Step five: Understand of business value and impact

Finally, we understand that it is worth of investing our time to every single User Story. And we are even looking at it more than once. We reprioritize individual User Stories and not only big Epics. Every User Story has a special role or persona. We have spent time and energy defining every one of them. We encourage ourselves to throw away or postpone User Stories already written, if they don’t match our product/release charter (vision, goals, success measures, timeframe).

We focus on business value and “maximizing work not done” which is one of the core Agile Manifesto twelve principles. We keep our product simple. We try to visualize business value for every User Story in the “Why” part of the formula, so that it helps us to decide on Backlog priorities.
Furthermore, we compare every new User Story with product/release charter and discuss how that User Story contributes to the defined goals and vision. Before we write the complete functionality, we try to measure impact, i.e. if the goal of Epic1 is to limit the traffic through the component A, than individual User Stories may propose different solutions how to filter that traffic out. In traditional management we finish most of them if not completely all. In this stage of this model, we try first to measure the impact by identifying of the percentage of possibly filtered traffic by each solution proposed. And then implement just the ones which have real impact with respect of our goal to limit the traffic. We may identify many great ideas, but we stop implementing as soon as the goal is achieved. At that time we don’t need any other functionality and we can move on to the next important area.

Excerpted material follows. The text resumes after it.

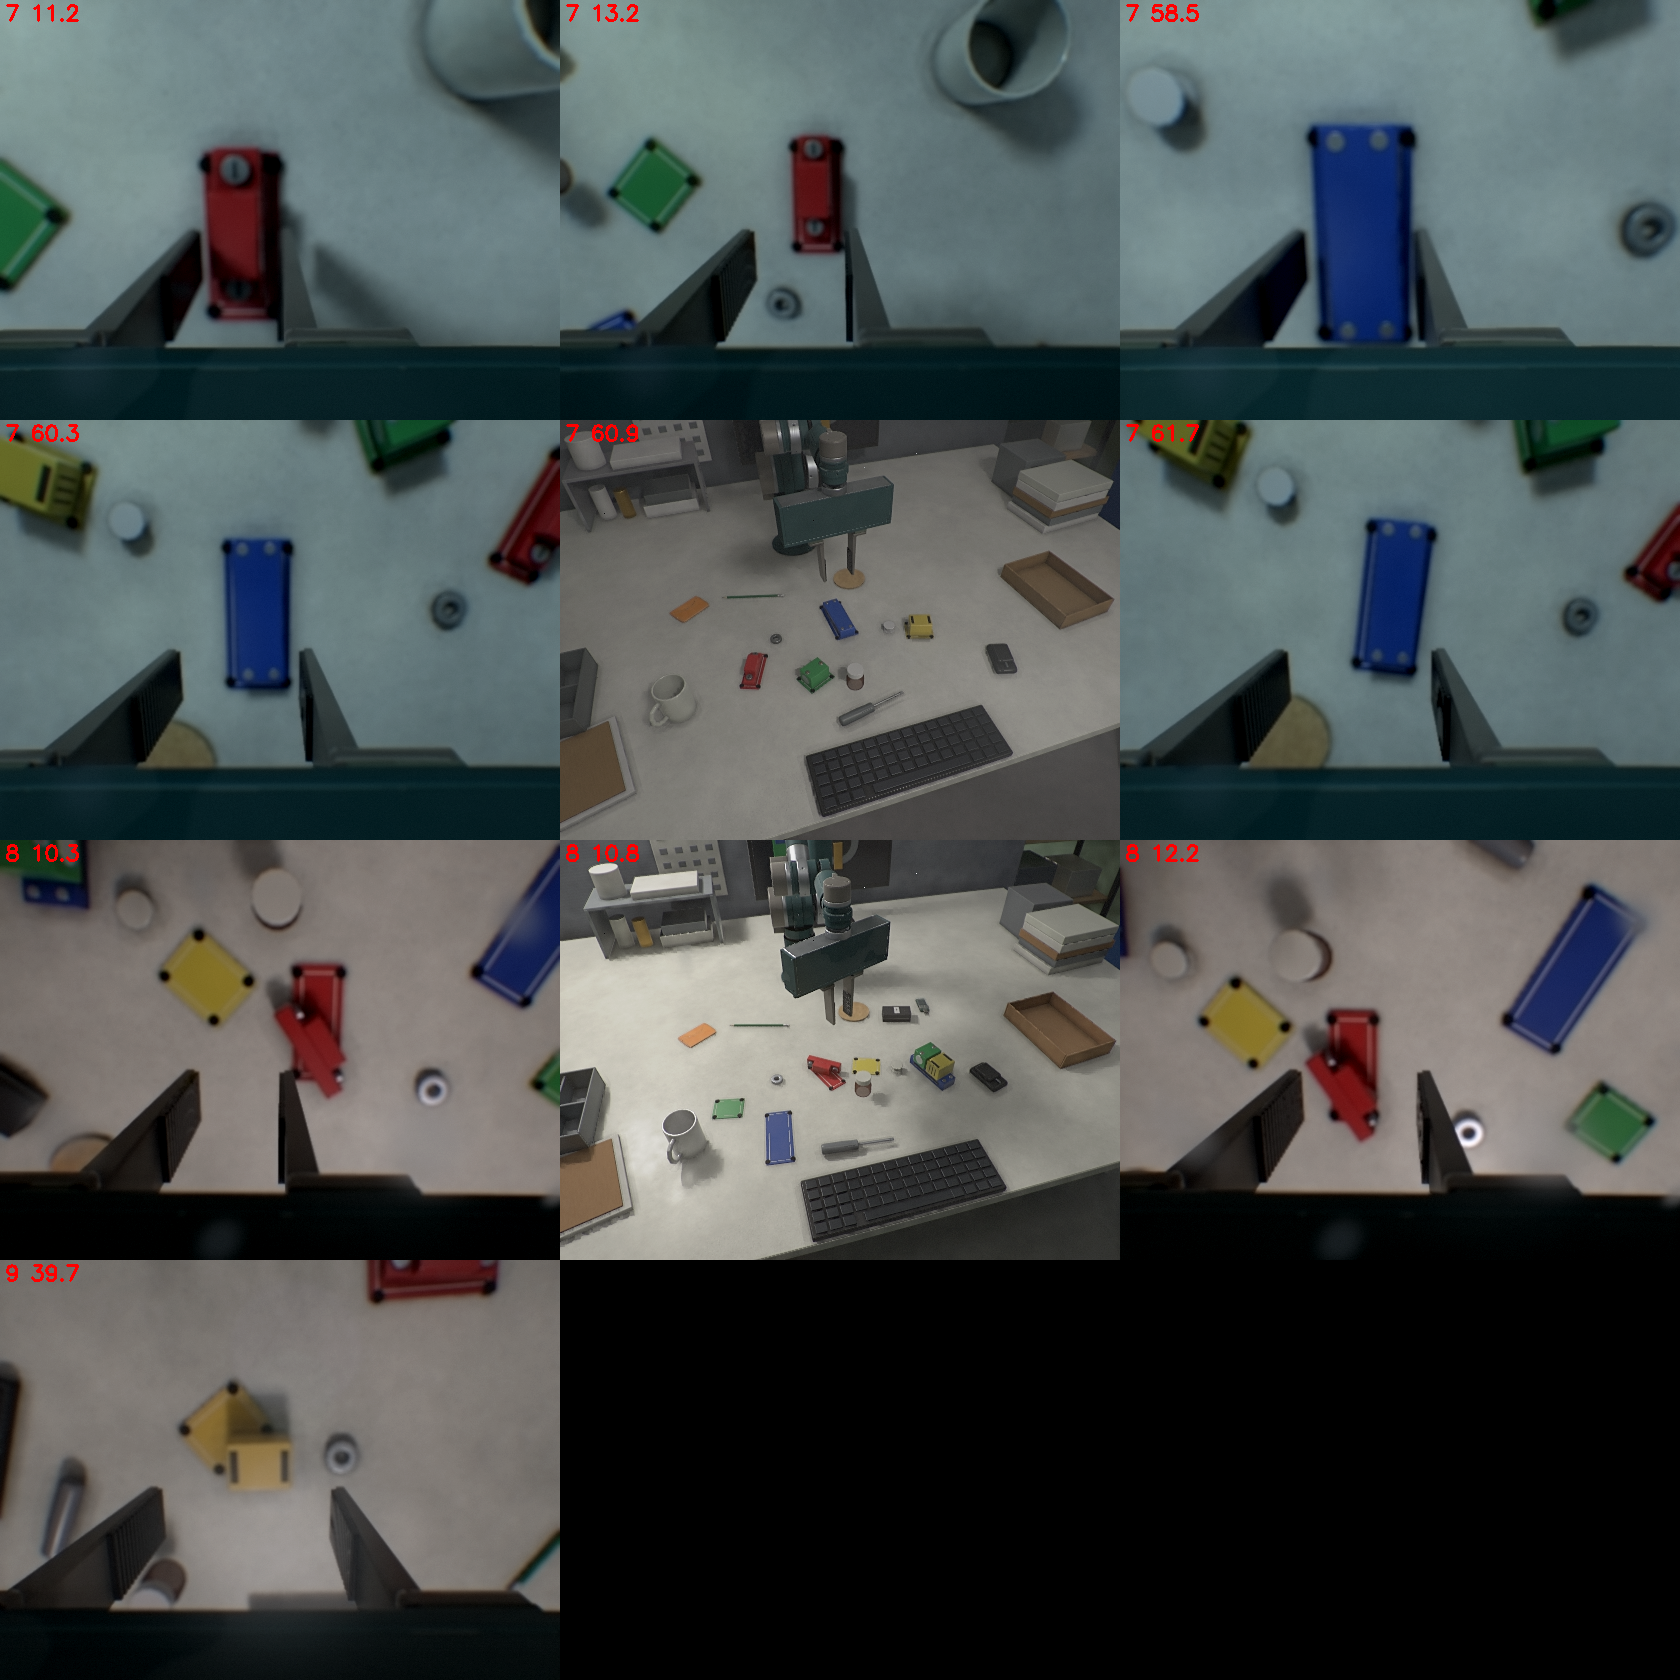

This final Product Owner Development model stage is about business value and impact. The less is more. Product Owner is feeling strong ownership and responsibility over the Product Backlog and individual User Stories. There might be people to help him as Product Owners rarely works alone, nevertheless he understands the importance of his role in defining even the small functional slices as User Stories are. Finally, in this stage the Product Owner is here to shrink possible functionality to the minimum which brings just enough business value. Product Owner must negotiate the functionality and focus more on understanding the customer real needs than all their wishes to come true.

Summary

To summarize it, Product Owner Development model is useful tool which helps you to understand where you are with your Agile Product management and product ownership. It also shows you the way where you shall continue and which areas you shall focus. Theoretically you don’t have to go through this model one by one, but it is very likely you will pass all next layers from the one where you are now even if you stay at that one just a very short time.